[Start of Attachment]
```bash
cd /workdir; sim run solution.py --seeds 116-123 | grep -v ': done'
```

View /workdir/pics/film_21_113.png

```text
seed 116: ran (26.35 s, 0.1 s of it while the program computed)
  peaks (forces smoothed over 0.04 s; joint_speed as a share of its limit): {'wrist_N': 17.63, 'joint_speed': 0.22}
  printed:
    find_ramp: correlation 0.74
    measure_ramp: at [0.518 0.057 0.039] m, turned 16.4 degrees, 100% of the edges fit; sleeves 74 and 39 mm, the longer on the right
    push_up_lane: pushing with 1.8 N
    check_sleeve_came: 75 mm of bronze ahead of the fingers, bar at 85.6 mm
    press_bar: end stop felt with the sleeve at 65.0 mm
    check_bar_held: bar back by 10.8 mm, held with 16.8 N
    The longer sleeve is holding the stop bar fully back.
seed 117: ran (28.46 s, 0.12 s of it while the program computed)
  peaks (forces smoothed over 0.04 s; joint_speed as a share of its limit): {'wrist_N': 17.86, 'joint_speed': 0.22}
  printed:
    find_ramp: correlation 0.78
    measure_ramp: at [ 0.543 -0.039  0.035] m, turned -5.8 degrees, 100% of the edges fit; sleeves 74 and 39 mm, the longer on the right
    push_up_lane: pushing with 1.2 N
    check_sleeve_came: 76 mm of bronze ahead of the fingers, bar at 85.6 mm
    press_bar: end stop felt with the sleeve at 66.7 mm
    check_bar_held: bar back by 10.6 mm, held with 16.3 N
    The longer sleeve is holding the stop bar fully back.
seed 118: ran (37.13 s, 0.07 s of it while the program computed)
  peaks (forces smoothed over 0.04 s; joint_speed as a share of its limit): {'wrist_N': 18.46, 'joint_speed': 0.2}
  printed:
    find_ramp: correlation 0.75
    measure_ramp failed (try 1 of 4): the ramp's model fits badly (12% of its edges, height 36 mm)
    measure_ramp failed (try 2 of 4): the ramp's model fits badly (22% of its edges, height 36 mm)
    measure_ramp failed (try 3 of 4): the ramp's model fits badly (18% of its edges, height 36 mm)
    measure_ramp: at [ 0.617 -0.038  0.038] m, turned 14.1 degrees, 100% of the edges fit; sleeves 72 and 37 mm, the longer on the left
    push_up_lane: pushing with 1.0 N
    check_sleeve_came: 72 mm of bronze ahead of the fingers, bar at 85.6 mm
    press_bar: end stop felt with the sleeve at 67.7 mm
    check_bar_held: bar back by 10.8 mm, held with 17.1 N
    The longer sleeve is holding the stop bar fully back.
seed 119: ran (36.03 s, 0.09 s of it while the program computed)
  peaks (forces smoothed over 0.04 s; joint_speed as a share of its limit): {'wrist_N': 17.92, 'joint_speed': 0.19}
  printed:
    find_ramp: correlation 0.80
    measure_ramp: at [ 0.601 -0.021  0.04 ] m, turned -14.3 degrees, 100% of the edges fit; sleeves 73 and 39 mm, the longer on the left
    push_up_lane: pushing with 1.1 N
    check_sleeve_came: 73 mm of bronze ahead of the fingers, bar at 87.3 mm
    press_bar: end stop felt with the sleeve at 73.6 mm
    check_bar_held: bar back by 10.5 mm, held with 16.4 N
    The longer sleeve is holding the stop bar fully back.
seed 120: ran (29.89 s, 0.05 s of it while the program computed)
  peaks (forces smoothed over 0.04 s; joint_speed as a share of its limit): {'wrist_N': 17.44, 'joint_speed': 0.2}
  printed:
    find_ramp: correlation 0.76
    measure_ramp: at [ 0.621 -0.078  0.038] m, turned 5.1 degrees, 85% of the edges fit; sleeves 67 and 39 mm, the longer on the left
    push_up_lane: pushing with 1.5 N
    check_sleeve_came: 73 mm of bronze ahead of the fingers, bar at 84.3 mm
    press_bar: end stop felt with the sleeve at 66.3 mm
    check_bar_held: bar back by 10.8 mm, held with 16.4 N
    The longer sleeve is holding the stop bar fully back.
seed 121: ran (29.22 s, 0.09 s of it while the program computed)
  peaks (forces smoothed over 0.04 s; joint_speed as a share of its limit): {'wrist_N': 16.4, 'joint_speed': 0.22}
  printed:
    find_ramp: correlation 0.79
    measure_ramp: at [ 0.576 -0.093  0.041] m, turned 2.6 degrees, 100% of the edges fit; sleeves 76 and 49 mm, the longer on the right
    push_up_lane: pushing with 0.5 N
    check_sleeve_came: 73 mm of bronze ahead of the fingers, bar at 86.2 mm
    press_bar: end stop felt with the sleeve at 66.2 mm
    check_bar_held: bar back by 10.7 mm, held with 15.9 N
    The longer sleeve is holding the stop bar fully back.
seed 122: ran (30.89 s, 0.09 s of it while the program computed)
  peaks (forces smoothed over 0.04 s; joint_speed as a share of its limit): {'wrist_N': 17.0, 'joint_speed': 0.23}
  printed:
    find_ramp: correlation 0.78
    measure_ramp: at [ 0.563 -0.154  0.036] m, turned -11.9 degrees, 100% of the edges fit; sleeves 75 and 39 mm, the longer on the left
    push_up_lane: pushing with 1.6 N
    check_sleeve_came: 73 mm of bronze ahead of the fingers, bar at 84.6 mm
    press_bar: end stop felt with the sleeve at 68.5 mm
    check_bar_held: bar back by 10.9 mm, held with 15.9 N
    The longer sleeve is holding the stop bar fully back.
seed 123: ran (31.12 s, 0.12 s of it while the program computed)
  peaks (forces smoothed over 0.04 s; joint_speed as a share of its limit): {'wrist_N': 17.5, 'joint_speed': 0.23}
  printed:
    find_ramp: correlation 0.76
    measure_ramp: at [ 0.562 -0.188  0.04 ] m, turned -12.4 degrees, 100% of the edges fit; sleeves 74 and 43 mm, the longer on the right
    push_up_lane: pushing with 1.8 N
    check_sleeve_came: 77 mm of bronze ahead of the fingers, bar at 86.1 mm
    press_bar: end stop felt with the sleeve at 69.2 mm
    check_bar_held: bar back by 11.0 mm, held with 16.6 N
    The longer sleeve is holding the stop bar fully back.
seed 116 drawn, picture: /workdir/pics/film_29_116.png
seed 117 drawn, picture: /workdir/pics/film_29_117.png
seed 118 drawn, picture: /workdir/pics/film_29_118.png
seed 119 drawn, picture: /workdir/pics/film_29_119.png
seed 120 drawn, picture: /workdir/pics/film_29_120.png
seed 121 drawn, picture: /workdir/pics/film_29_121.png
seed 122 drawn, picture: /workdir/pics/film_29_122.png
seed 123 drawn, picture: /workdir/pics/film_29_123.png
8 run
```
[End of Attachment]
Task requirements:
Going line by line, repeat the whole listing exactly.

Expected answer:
```bash
cd /workdir; sim run solution.py --seeds 116-123 | grep -v ': done'
```

View /workdir/pics/film_21_113.png

```text
seed 116: ran (26.35 s, 0.1 s of it while the program computed)
  peaks (forces smoothed over 0.04 s; joint_speed as a share of its limit): {'wrist_N': 17.63, 'joint_speed': 0.22}
  printed:
    find_ramp: correlation 0.74
    measure_ramp: at [0.518 0.057 0.039] m, turned 16.4 degrees, 100% of the edges fit; sleeves 74 and 39 mm, the longer on the right
    push_up_lane: pushing with 1.8 N
    check_sleeve_came: 75 mm of bronze ahead of the fingers, bar at 85.6 mm
    press_bar: end stop felt with the sleeve at 65.0 mm
    check_bar_held: bar back by 10.8 mm, held with 16.8 N
    The longer sleeve is holding the stop bar fully back.
seed 117: ran (28.46 s, 0.12 s of it while the program computed)
  peaks (forces smoothed over 0.04 s; joint_speed as a share of its limit): {'wrist_N': 17.86, 'joint_speed': 0.22}
  printed:
    find_ramp: correlation 0.78
    measure_ramp: at [ 0.543 -0.039  0.035] m, turned -5.8 degrees, 100% of the edges fit; sleeves 74 and 39 mm, the longer on the right
    push_up_lane: pushing with 1.2 N
    check_sleeve_came: 76 mm of bronze ahead of the fingers, bar at 85.6 mm
    press_bar: end stop felt with the sleeve at 66.7 mm
    check_bar_held: bar back by 10.6 mm, held with 16.3 N
    The longer sleeve is holding the stop bar fully back.
seed 118: ran (37.13 s, 0.07 s of it while the program computed)
  peaks (forces smoothed over 0.04 s; joint_speed as a share of its limit): {'wrist_N': 18.46, 'joint_speed': 0.2}
  printed:
    find_ramp: correlation 0.75
    measure_ramp failed (try 1 of 4): the ramp's model fits badly (12% of its edges, height 36 mm)
    measure_ramp failed (try 2 of 4): the ramp's model fits badly (22% of its edges, height 36 mm)
    measure_ramp failed (try 3 of 4): the ramp's model fits badly (18% of its edges, height 36 mm)
    measure_ramp: at [ 0.617 -0.038  0.038] m, turned 14.1 degrees, 100% of the edges fit; sleeves 72 and 37 mm, the longer on the left
    push_up_lane: pushing with 1.0 N
    check_sleeve_came: 72 mm of bronze ahead of the fingers, bar at 85.6 mm
    press_bar: end stop felt with the sleeve at 67.7 mm
    check_bar_held: bar back by 10.8 mm, held with 17.1 N
    The longer sleeve is holding the stop bar fully back.
seed 119: ran (36.03 s, 0.09 s of it while the program computed)
  peaks (forces smoothed over 0.04 s; joint_speed as a share of its limit): {'wrist_N': 17.92, 'joint_speed': 0.19}
  printed:
    find_ramp: correlation 0.80
    measure_ramp: at [ 0.601 -0.021  0.04 ] m, turned -14.3 degrees, 100% of the edges fit; sleeves 73 and 39 mm, the longer on the left
    push_up_lane: pushing with 1.1 N
    check_sleeve_came: 73 mm of bronze ahead of the fingers, bar at 87.3 mm
    press_bar: end stop felt with the sleeve at 73.6 mm
    check_bar_held: bar back by 10.5 mm, held with 16.4 N
    The longer sleeve is holding the stop bar fully back.
seed 120: ran (29.89 s, 0.05 s of it while the program computed)
  peaks (forces smoothed over 0.04 s; joint_speed as a share of its limit): {'wrist_N': 17.44, 'joint_speed': 0.2}
  printed:
    find_ramp: correlation 0.76
    measure_ramp: at [ 0.621 -0.078  0.038] m, turned 5.1 degrees, 85% of the edges fit; sleeves 67 and 39 mm, the longer on the left
    push_up_lane: pushing with 1.5 N
    check_sleeve_came: 73 mm of bronze ahead of the fingers, bar at 84.3 mm
    press_bar: end stop felt with the sleeve at 66.3 mm
    check_bar_held: bar back by 10.8 mm, held with 16.4 N
    The longer sleeve is holding the stop bar fully back.
seed 121: ran (29.22 s, 0.09 s of it while the program computed)
  peaks (forces smoothed over 0.04 s; joint_speed as a share of its limit): {'wrist_N': 16.4, 'joint_speed': 0.22}
  printed:
    find_ramp: correlation 0.79
    measure_ramp: at [ 0.576 -0.093  0.041] m, turned 2.6 degrees, 100% of the edges fit; sleeves 76 and 49 mm, the longer on the right
    push_up_lane: pushing with 0.5 N
    check_sleeve_came: 73 mm of bronze ahead of the fingers, bar at 86.2 mm
    press_bar: end stop felt with the sleeve at 66.2 mm
    check_bar_held: bar back by 10.7 mm, held with 15.9 N
    The longer sleeve is holding the stop bar fully back.
seed 122: ran (30.89 s, 0.09 s of it while the program computed)
  peaks (forces smoothed over 0.04 s; joint_speed as a share of its limit): {'wrist_N': 17.0, 'joint_speed': 0.23}
  printed:
    find_ramp: correlation 0.78
    measure_ramp: at [ 0.563 -0.154  0.036] m, turned -11.9 degrees, 100% of the edges fit; sleeves 75 and 39 mm, the longer on the left
    push_up_lane: pushing with 1.6 N
    check_sleeve_came: 73 mm of bronze ahead of the fingers, bar at 84.6 mm
    press_bar: end stop felt with the sleeve at 68.5 mm
    check_bar_held: bar back by 10.9 mm, held with 15.9 N
    The longer sleeve is holding the stop bar fully back.
seed 123: ran (31.12 s, 0.12 s of it while the program computed)
  peaks (forces smoothed over 0.04 s; joint_speed as a share of its limit): {'wrist_N': 17.5, 'joint_speed': 0.23}
  printed:
    find_ramp: correlation 0.76
    measure_ramp: at [ 0.562 -0.188  0.04 ] m, turned -12.4 degrees, 100% of the edges fit; sleeves 74 and 43 mm, the longer on the right
    push_up_lane: pushing with 1.8 N
    check_sleeve_came: 77 mm of bronze ahead of the fingers, bar at 86.1 mm
    press_bar: end stop felt with the sleeve at 69.2 mm
    check_bar_held: bar back by 11.0 mm, held with 16.6 N
    The longer sleeve is holding the stop bar fully back.
seed 116 drawn, picture: /workdir/pics/film_29_116.png
seed 117 drawn, picture: /workdir/pics/film_29_117.png
seed 118 drawn, picture: /workdir/pics/film_29_118.png
seed 119 drawn, picture: /workdir/pics/film_29_119.png
seed 120 drawn, picture: /workdir/pics/film_29_120.png
seed 121 drawn, picture: /workdir/pics/film_29_121.png
seed 122 drawn, picture: /workdir/pics/film_29_122.png
seed 123 drawn, picture: /workdir/pics/film_29_123.png
8 run
```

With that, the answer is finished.